He now says his life is in “grave danger” after social-media threats and, he claims, hostile official comment from some security actors.

This report examines the interview and the video in context. It places the recent Heipang killings within two decades of cyclical violence in Plateau State. The report analyzes official responses, including a military rebuttal to Dachomo’s claims. It also explores why a viral video can document atrocity and inflame an already combustible environment.

What Dachomo filmed and why it matters

Dachomo told Punch he filmed the burials to preserve evidence and strengthen the faith of future generations who, he said, must know what “we were terrorised and persecuted” for.

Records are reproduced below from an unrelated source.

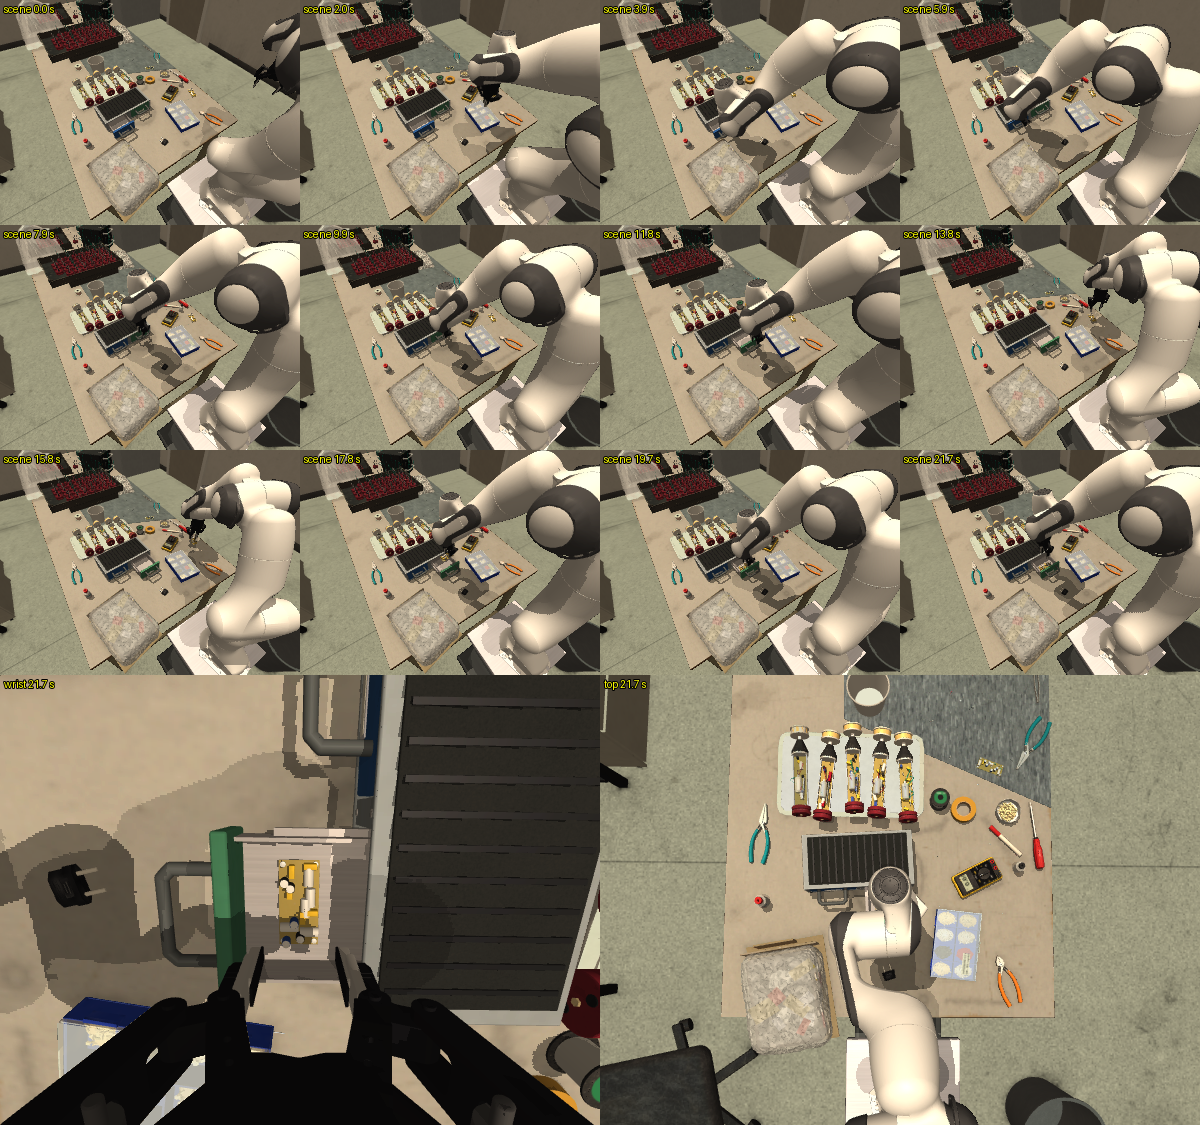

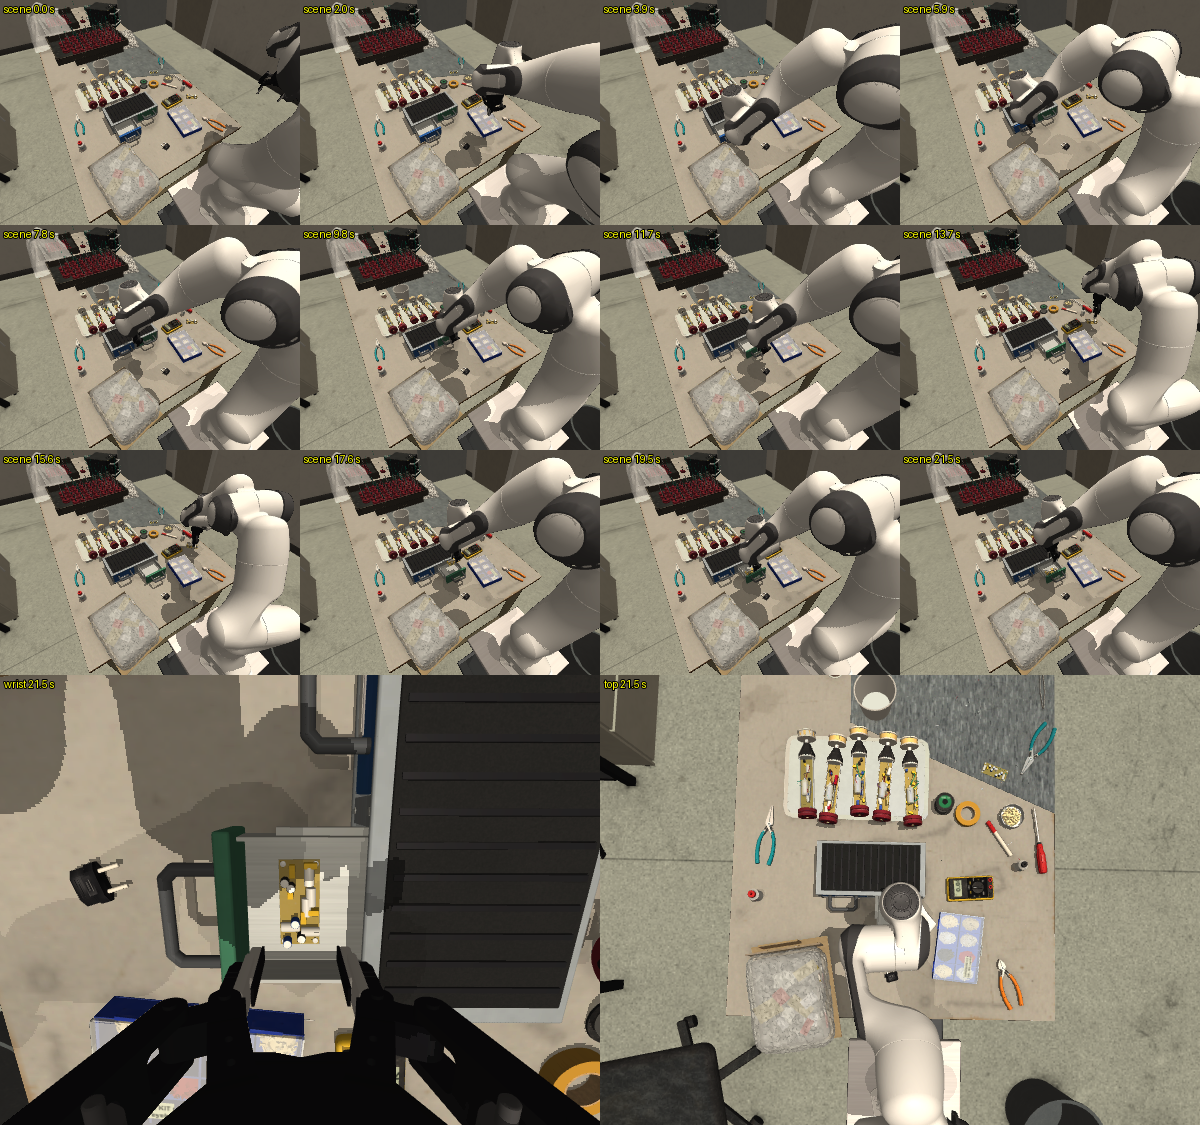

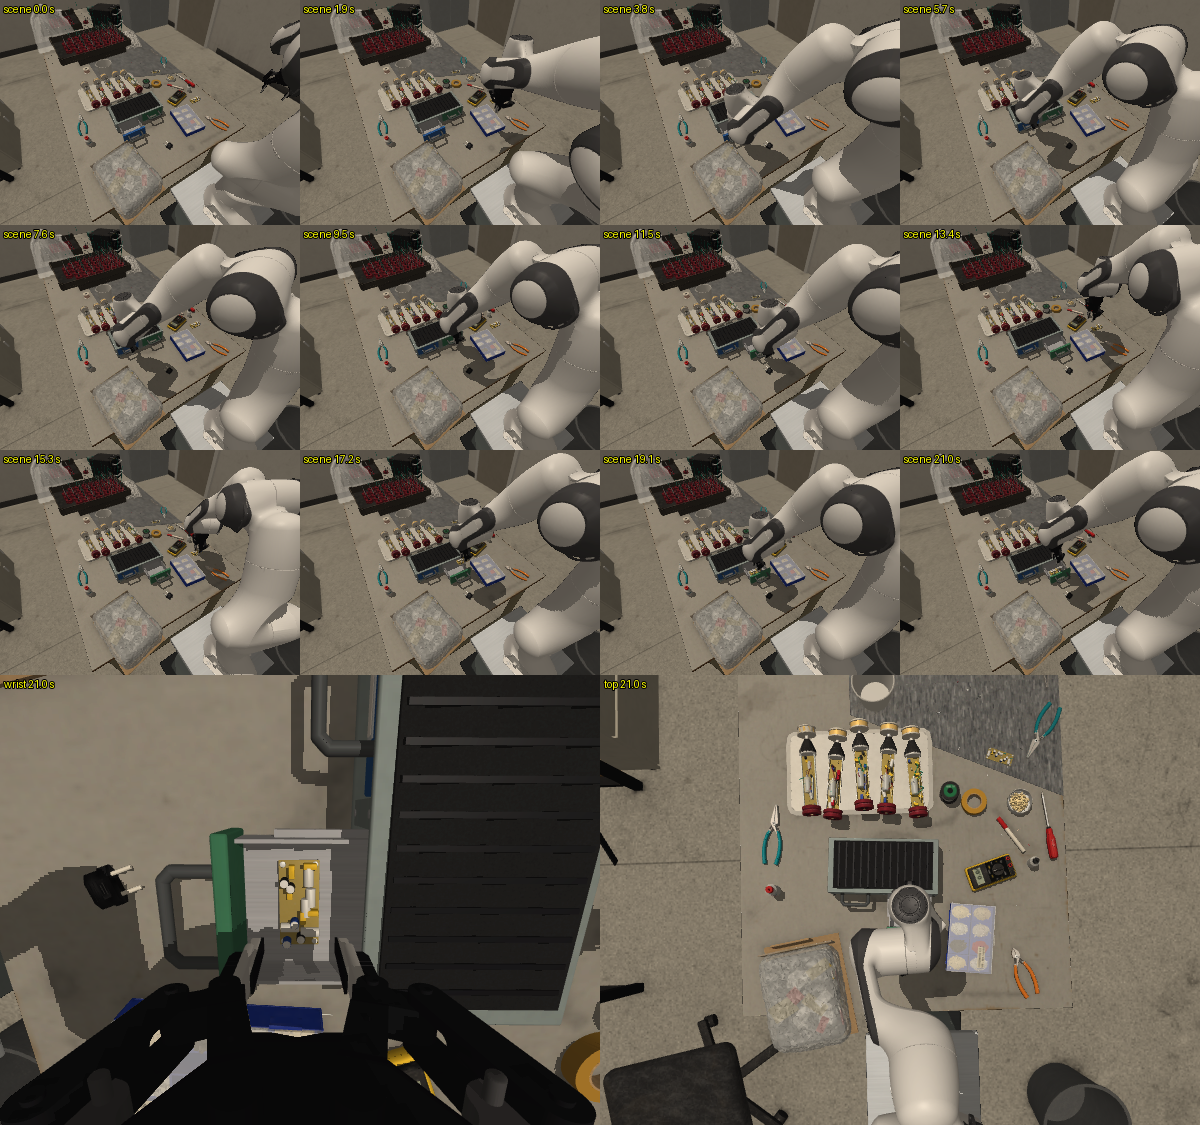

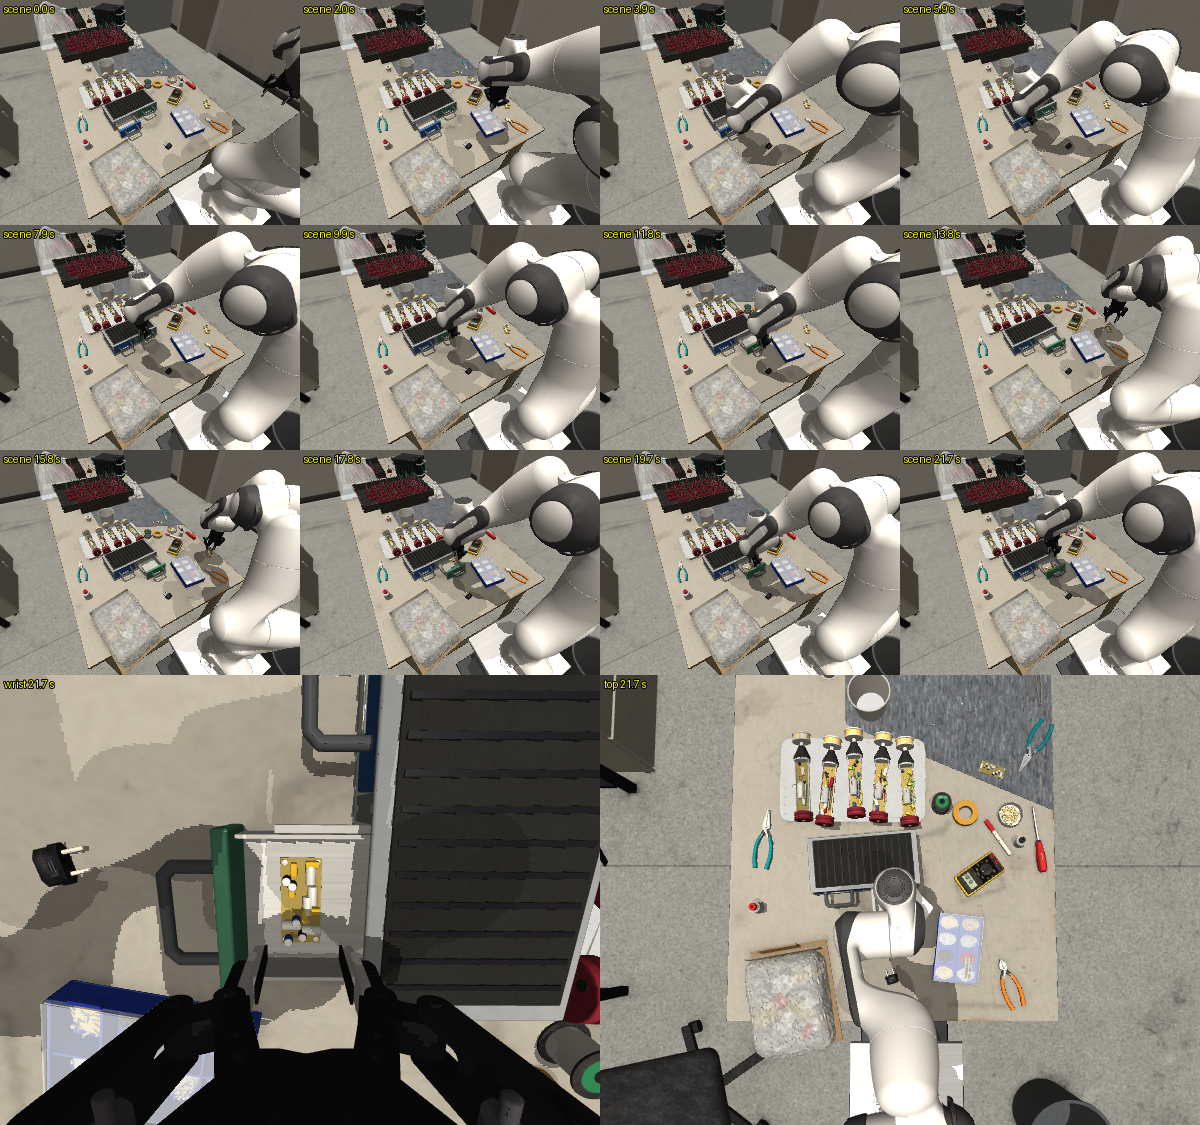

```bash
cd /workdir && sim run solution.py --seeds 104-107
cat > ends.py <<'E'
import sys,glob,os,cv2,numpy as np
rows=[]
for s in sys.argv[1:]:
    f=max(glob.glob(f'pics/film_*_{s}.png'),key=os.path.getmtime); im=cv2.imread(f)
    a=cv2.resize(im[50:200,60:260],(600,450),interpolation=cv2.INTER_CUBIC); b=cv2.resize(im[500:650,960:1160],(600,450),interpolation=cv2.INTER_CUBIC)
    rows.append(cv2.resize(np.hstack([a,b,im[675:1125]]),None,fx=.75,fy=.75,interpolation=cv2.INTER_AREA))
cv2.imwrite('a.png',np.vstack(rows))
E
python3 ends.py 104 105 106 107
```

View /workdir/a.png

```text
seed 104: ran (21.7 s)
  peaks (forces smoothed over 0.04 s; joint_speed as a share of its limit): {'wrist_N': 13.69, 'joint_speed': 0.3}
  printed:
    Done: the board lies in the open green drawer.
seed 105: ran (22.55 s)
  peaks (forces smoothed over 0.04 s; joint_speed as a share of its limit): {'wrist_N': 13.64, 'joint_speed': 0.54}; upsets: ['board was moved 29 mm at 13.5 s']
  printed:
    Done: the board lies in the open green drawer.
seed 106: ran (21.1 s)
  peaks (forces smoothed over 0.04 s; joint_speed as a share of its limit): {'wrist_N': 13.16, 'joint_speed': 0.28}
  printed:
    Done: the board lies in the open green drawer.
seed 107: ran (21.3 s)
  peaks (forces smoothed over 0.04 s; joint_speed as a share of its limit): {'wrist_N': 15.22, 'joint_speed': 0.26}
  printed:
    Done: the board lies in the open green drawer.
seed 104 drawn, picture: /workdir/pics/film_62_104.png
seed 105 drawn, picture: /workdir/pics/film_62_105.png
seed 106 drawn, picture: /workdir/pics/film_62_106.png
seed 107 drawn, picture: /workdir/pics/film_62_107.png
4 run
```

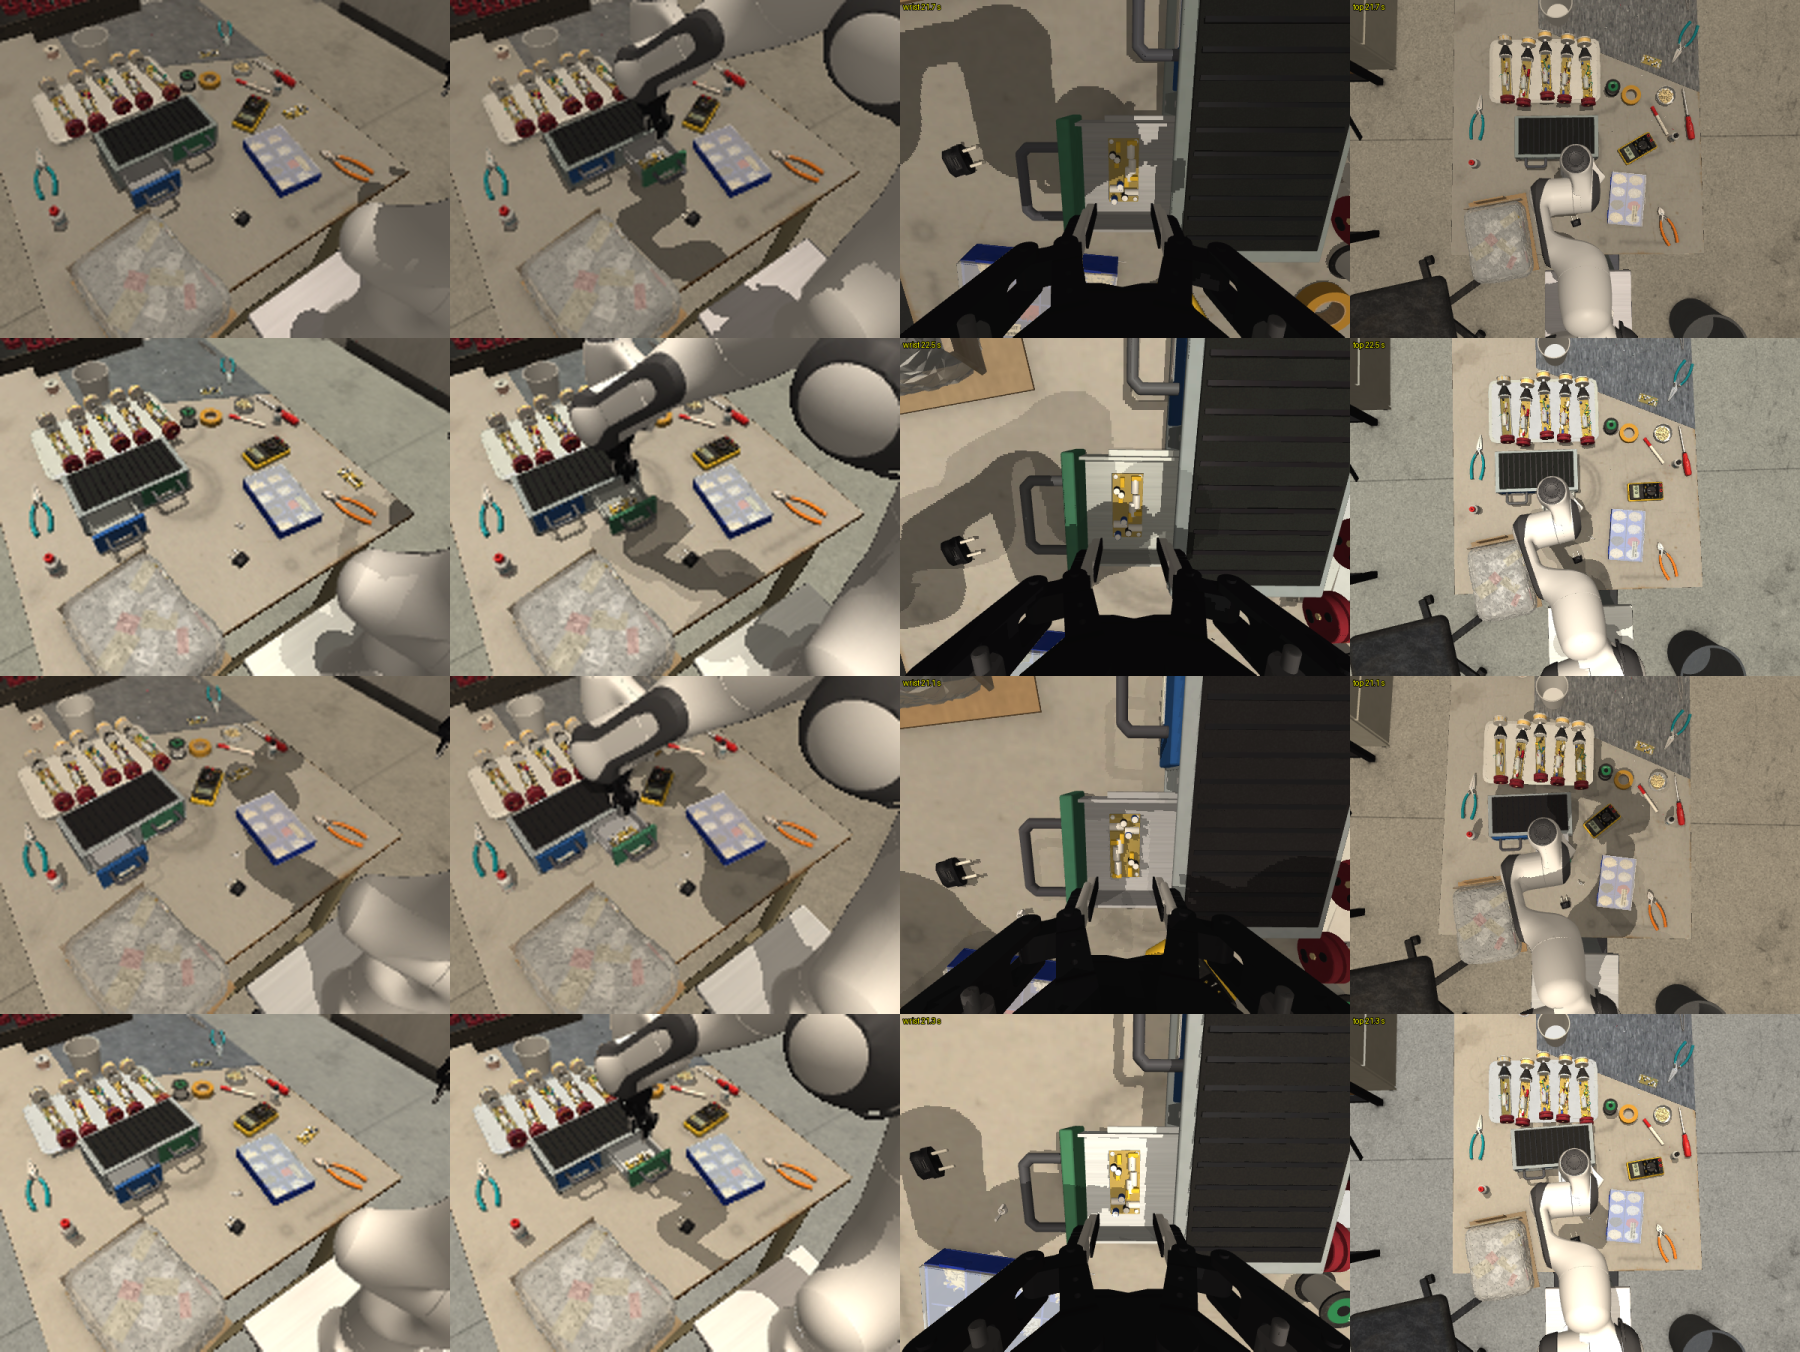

He framed the clip as both documentary and witness: a record that Christians, he insists, are being systematically targeted in the north. The interview contains graphic descriptions — children “butchered without conscience”, abducted wives and attacks on hospitals — and an appeal for international attention.

Independent reporting confirms that a series of attacks in mid-October and into this month left at least a dozen people dead in Barkin Ladi and neighbouring local government areas, including villages in the Heipang district. Local authorities and press outlets recorded separate incidents and subsequent mass burials in mid-October. (Vanguard News)

That combination of fresh local fatalities and Dachomo’s public, visual record explains why the clip spread. In societies where formal investigations are weak and official transparency limited, videos taken at scenes of violence often become core evidence — and, at the same time, accelerants of communal emotion.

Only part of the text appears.